Just a year after, we moved to Lee, and this anxious boy found friends, and confidence, and a rebellious streak against my parents. All of their kids left the church, but Frank fought them the hardest. He’d constantly argue with my mother over her Catholicism. Which isn’t to say he didn’t love her – he did. But, as I said, he was angry and had a lot of unresolved issues from the deaths and sudden move across the country.

In Lee, he was a backyard wrestler with his friends. He was the kind of person who, if you beat him at a video game, would demand you play him again until he won. He was an A+ student with a whole lot of morals and a strong sense of self, and a strong sense of pride – the kind of pride that had him challenge a whole team of people to a fight, when he’d never actually been in a proper fight.

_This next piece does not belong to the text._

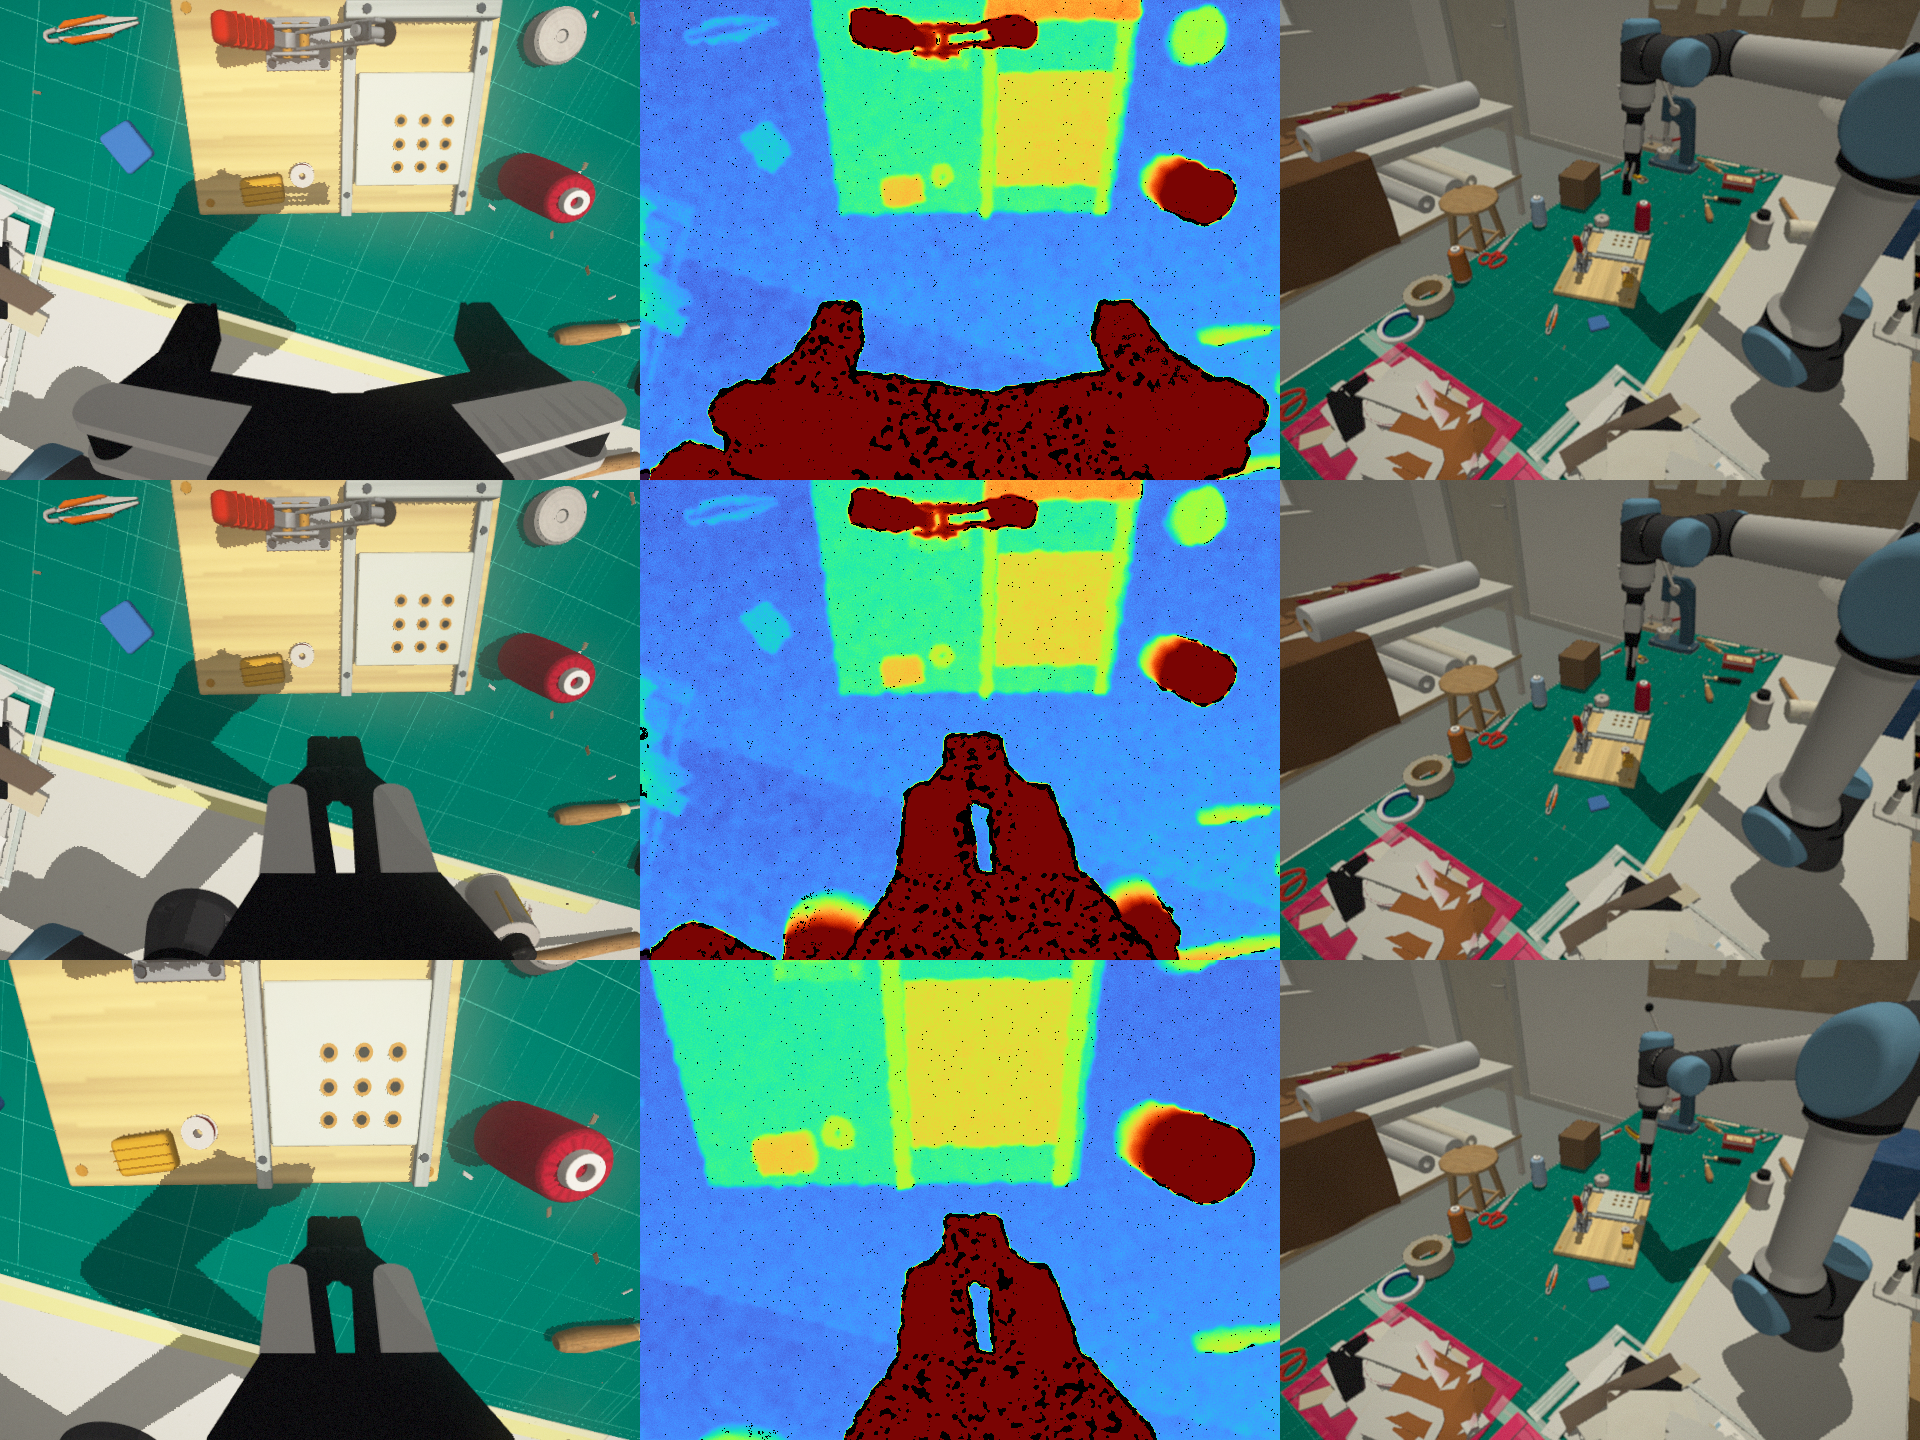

We moved to Folsom when he was just starting his Senior year of high school. And it tore him apart, but despite knowing no one when we moved there, he became the pep rally coordinator and the Prom King all within a year. People loved him, to the point that I was called Little Frank or Frank’s Brother my whole time there (I’m his younger brother – I was a Freshman when he was a senior).

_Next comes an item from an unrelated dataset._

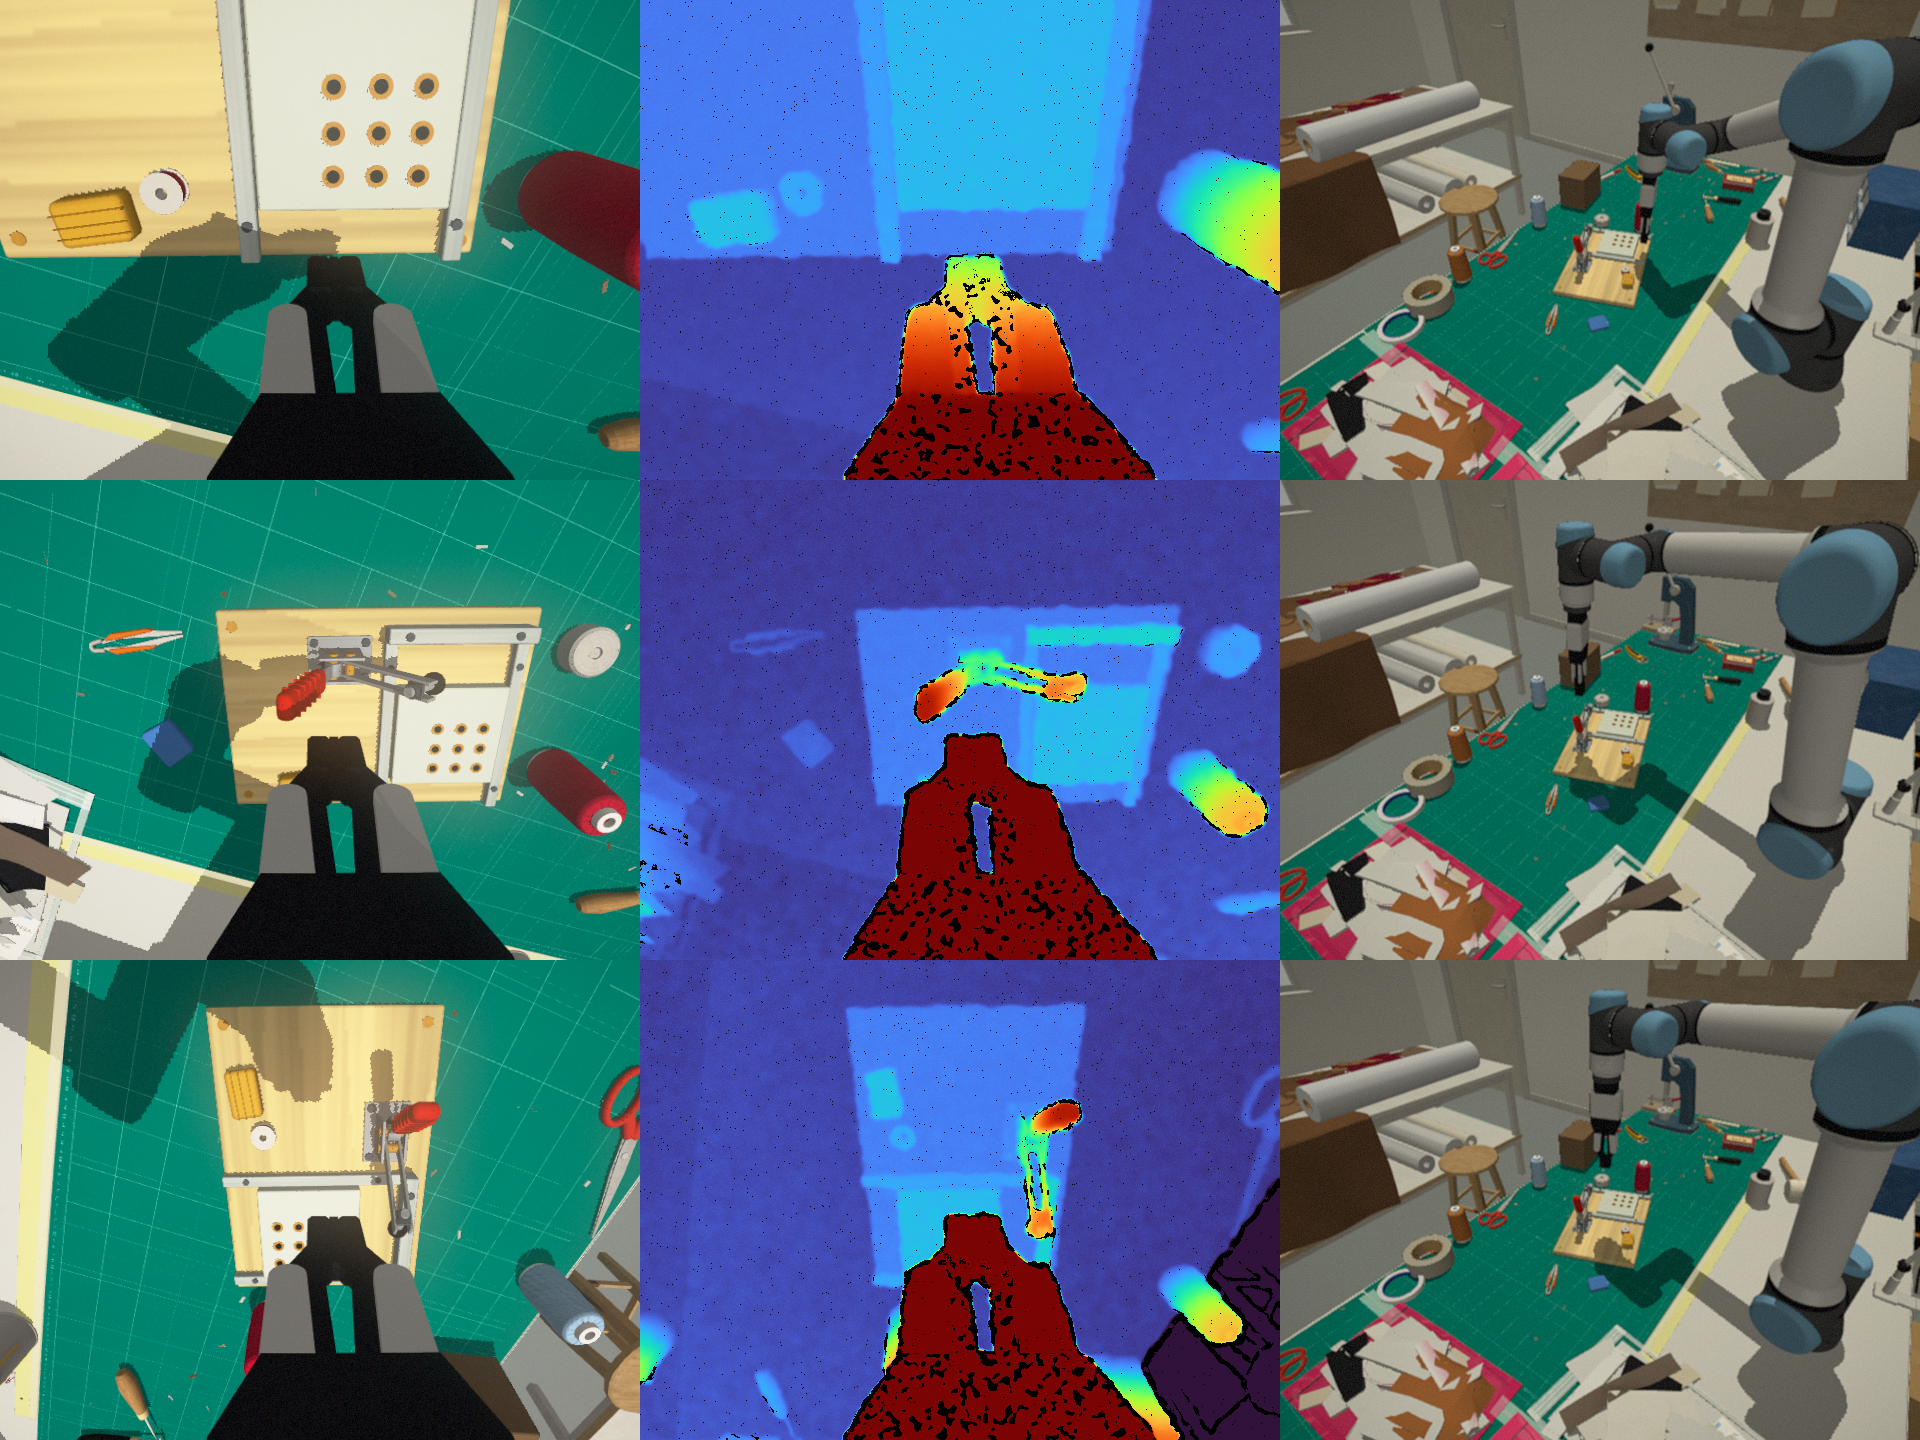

He went to CSU Sacramento, and studied Creative Literature while running a radio talk show called Beans & Rice. He excelled, found a mentor in a professor named Doug Rice, and it was about that time or shortly after that he joined a local coffee shop called Naked Coffee.

Everyone. Not just a few people, but Everyone who met him loved him. He was a barista, then a manager, then ran a bar under the same owner, then became the person who sold coffee to other businesses around the Sacramento area. He’d go into businesses (like restaurants) and not just sell them coffee, but educate them on how to run their business. He’d go in on his spare time and help put up drywall, or paint, or just check in on the owners to make sure they were okay (especially if they were a new/startup business).

The first person he loved, and the first person he had as a partner, was Krista. This happened only a year before he passed away, but they’d known each other for several years (and it’d always been just the wrong time for them to be together). She felt she was too broken, he was far too focused on work at the time, before they became lovers.

She asked him. And he said yes. They’d been talking about marriage for some time before he died in a car crash – an accident caused by an impatient driver.

That is the most succinct story I can tell of my brother’s life.